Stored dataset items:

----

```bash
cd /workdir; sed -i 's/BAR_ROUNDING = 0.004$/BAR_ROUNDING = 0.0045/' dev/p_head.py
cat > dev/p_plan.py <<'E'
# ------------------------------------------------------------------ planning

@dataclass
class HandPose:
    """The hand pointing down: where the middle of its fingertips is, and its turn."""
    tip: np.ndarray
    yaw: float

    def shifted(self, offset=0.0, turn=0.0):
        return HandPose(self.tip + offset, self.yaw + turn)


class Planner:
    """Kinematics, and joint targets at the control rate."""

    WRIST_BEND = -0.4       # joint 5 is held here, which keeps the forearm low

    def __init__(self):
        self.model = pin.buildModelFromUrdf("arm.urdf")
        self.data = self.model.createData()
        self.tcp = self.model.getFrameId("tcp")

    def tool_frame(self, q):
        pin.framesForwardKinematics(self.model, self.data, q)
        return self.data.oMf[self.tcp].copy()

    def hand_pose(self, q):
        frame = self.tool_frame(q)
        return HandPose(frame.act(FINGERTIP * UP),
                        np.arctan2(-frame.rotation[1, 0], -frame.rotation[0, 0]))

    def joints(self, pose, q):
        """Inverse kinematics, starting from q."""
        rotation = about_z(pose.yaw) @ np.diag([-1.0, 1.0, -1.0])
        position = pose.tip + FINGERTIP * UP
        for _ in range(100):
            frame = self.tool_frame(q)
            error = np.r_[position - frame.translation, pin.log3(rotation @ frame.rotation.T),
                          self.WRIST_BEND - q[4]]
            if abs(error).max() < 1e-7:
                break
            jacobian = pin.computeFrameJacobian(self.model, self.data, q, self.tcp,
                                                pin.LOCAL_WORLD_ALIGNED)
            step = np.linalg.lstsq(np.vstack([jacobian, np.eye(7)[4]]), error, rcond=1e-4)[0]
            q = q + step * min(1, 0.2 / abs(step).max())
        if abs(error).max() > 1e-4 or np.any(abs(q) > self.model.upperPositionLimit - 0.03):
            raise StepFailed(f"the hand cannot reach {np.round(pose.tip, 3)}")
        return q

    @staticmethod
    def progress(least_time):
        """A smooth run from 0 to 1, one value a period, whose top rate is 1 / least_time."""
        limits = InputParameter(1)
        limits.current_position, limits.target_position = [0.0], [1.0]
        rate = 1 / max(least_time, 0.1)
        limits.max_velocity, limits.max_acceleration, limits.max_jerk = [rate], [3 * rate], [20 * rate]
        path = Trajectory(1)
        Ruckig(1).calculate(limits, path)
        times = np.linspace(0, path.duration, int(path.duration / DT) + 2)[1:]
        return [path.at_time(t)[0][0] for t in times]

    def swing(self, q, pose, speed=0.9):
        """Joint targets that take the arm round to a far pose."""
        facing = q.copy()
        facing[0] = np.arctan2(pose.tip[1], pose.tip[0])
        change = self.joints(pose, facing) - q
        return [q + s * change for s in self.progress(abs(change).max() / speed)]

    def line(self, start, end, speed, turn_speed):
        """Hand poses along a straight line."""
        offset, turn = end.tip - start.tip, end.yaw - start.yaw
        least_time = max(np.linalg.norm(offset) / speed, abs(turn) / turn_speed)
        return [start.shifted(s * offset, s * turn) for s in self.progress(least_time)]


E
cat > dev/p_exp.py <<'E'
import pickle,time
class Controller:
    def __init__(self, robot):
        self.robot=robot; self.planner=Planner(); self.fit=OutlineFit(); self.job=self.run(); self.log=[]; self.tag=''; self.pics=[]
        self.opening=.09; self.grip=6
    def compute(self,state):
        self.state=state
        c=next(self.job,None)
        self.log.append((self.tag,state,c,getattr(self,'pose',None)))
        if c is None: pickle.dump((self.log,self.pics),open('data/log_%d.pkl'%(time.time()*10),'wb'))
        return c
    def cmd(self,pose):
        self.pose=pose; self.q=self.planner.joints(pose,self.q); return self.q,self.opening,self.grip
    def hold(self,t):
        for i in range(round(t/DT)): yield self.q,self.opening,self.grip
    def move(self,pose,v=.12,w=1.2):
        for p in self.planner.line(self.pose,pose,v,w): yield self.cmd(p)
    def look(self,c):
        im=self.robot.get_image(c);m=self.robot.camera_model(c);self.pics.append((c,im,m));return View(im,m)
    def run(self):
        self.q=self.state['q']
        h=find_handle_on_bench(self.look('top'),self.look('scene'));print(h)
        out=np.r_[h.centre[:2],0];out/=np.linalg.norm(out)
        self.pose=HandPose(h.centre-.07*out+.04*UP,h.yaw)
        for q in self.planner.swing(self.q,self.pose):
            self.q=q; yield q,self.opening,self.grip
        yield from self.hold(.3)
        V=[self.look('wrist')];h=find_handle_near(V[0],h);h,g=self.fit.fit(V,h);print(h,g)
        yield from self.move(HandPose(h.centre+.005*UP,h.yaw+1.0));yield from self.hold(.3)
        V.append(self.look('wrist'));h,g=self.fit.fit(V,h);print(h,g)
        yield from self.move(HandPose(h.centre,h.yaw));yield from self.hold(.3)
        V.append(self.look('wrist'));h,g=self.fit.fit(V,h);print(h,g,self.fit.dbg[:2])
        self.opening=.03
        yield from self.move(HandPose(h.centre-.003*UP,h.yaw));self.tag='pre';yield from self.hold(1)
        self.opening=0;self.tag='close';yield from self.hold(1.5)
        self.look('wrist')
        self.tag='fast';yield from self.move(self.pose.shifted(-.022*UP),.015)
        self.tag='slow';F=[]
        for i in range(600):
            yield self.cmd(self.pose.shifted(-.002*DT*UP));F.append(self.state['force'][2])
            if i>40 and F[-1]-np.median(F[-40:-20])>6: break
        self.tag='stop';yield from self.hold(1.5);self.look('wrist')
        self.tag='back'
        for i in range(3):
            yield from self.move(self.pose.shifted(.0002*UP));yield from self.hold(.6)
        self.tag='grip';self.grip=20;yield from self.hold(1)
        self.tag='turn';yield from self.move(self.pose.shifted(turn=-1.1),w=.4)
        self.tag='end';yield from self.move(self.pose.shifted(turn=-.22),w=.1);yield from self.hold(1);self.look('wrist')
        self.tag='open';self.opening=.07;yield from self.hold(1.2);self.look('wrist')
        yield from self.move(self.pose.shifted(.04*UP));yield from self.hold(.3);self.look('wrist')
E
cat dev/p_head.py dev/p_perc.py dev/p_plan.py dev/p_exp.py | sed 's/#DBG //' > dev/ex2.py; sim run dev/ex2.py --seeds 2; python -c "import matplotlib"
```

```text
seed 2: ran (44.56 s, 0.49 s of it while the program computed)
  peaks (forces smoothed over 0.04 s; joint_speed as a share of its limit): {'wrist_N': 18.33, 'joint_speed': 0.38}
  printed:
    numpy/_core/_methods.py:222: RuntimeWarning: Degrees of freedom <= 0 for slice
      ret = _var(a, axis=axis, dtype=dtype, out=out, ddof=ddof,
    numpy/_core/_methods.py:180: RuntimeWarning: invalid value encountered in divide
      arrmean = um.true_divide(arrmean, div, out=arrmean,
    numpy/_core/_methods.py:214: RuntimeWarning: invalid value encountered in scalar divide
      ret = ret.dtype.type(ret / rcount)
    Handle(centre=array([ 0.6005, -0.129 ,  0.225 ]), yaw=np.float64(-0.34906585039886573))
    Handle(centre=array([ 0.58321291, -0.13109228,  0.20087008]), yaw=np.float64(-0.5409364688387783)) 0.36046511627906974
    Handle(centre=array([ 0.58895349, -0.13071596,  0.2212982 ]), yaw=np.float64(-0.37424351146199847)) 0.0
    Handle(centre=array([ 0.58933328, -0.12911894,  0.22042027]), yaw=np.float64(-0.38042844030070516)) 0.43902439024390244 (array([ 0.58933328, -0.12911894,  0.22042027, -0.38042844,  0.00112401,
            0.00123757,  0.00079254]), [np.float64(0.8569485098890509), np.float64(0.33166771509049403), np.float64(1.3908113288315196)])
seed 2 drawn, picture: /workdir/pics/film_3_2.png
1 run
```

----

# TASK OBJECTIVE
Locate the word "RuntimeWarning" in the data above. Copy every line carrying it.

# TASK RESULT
    numpy/_core/_methods.py:222: RuntimeWarning: Degrees of freedom <= 0 for slice
    numpy/_core/_methods.py:180: RuntimeWarning: invalid value encountered in divide
    numpy/_core/_methods.py:214: RuntimeWarning: invalid value encountered in scalar divide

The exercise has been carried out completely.